Objection and exception is urged by the appellant to the dismissal of the entire action when the only motion lodged for such action was lodged by the defendants Trudie Mae Bass and her, husband, Hubert Bass.

It is true that the other defendants did not join in the motion for dismissal. Upon analysis the reason for this is apparent. First, the defendant Annie J. Strickland filed no answer, and appeared as a witness for the plaintiff and testified in effect that she was willing to lose the small amount of real estate devised to her by the late Mrs. Sarah Keen if the plaintiff was enabled to recover on the oral contract which the plaintiff alleged was made and breached. The interest of this defendant was in no wise adverse to the interest of the plaintiff, hence no motion to dismiss the action would be expected to emanate from this source.

Second, the defendant W. H. Daughtry, Administrator c. t. a. of Sarah Keen, while he filed answer, practically admitted all of the alie-*531gations of tbe complaint, and as to those allegations not admitted, be “neither admits nor denies the same, but asks that the issues of fact raised by the other defendants and the plaintiff be submitted to a jury on their pleadings.” This defendant likewise was a witness in behalf of the plaintiff, and gave testimony in no wise antagonistic to her claim, and withal was the husband of the plaintiff. No motion to dismiss the action would be expected to emanate from this source.

Third, in the course of the trial a voluntary nonsuit was taken as to the defendant L. ~W. Strickland. So no motion to dismiss could come from this source.

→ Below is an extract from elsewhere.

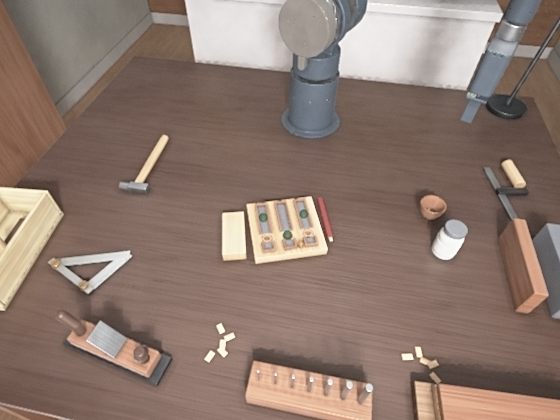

Fourth, the only remaining defendants were Trudie Mae Bass and her husband, Hubert Bass, and they lodged the motion for dismissal. This was to be expected, since Mrs. Bass was the principal beneficiary under the will of the late Mrs. Sarah Keen, having been devised the larger portion of her real estate, and if the plaintiff should succeed in her action to have the land of the late Mrs. Sarah Keen sold to pay the $6,000.00 alleged to be due the plaintiff for breach of the oral contract to give or to convey lands,' Mrs. Bass would be the loser. Since Mrs. Bass and her husband, Hubert Bass, are the only defendants who had any interest adverse to the interest of the plaintiff, it was well within her right, moral and legal, to lodge the motion for a dismissal of the entire action. The objection and exception to the judgment of nonsuit as to the entire action upon the theory that only some of the defendants lodged motion therefor are untenable.